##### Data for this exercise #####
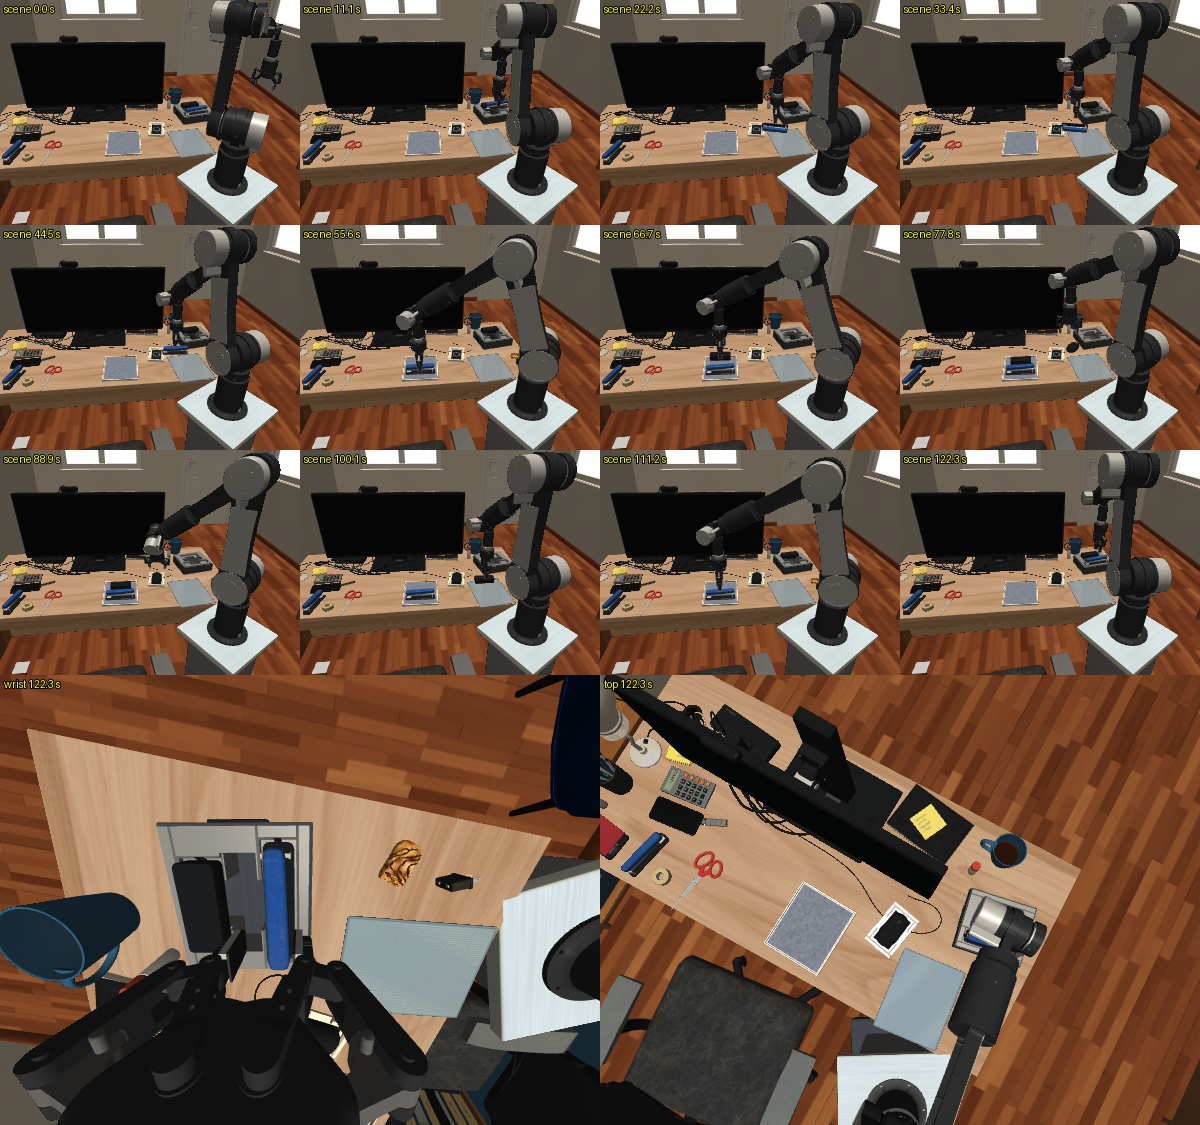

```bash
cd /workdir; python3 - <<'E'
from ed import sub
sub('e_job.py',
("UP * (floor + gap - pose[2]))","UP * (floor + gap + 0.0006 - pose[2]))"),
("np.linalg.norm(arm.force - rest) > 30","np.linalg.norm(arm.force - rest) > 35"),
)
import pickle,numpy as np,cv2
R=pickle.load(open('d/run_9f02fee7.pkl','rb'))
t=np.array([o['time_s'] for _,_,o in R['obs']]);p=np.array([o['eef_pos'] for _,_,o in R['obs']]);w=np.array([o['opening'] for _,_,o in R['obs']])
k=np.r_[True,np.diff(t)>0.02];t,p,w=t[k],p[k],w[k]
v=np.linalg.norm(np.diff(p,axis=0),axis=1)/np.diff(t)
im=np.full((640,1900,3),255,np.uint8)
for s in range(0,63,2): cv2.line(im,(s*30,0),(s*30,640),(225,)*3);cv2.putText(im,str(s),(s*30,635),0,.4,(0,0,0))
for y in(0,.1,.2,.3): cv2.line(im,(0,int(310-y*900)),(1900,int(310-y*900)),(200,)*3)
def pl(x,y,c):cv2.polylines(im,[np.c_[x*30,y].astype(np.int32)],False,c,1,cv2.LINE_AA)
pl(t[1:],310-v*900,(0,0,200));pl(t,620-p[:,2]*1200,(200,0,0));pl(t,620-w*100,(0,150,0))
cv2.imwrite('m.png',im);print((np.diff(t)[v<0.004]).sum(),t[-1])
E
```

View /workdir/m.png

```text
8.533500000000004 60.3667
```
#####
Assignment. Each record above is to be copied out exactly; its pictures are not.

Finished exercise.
```bash
cd /workdir; python3 - <<'E'
from ed import sub
sub('e_job.py',
("UP * (floor + gap - pose[2]))","UP * (floor + gap + 0.0006 - pose[2]))"),
("np.linalg.norm(arm.force - rest) > 30","np.linalg.norm(arm.force - rest) > 35"),
)
import pickle,numpy as np,cv2
R=pickle.load(open('d/run_9f02fee7.pkl','rb'))
t=np.array([o['time_s'] for _,_,o in R['obs']]);p=np.array([o['eef_pos'] for _,_,o in R['obs']]);w=np.array([o['opening'] for _,_,o in R['obs']])
k=np.r_[True,np.diff(t)>0.02];t,p,w=t[k],p[k],w[k]
v=np.linalg.norm(np.diff(p,axis=0),axis=1)/np.diff(t)
im=np.full((640,1900,3),255,np.uint8)
for s in range(0,63,2): cv2.line(im,(s*30,0),(s*30,640),(225,)*3);cv2.putText(im,str(s),(s*30,635),0,.4,(0,0,0))
for y in(0,.1,.2,.3): cv2.line(im,(0,int(310-y*900)),(1900,int(310-y*900)),(200,)*3)
def pl(x,y,c):cv2.polylines(im,[np.c_[x*30,y].astype(np.int32)],False,c,1,cv2.LINE_AA)
pl(t[1:],310-v*900,(0,0,200));pl(t,620-p[:,2]*1200,(200,0,0));pl(t,620-w*100,(0,150,0))
cv2.imwrite('m.png',im);print((np.diff(t)[v<0.004]).sum(),t[-1])
E
```

View /workdir/m.png

```text
8.533500000000004 60.3667
```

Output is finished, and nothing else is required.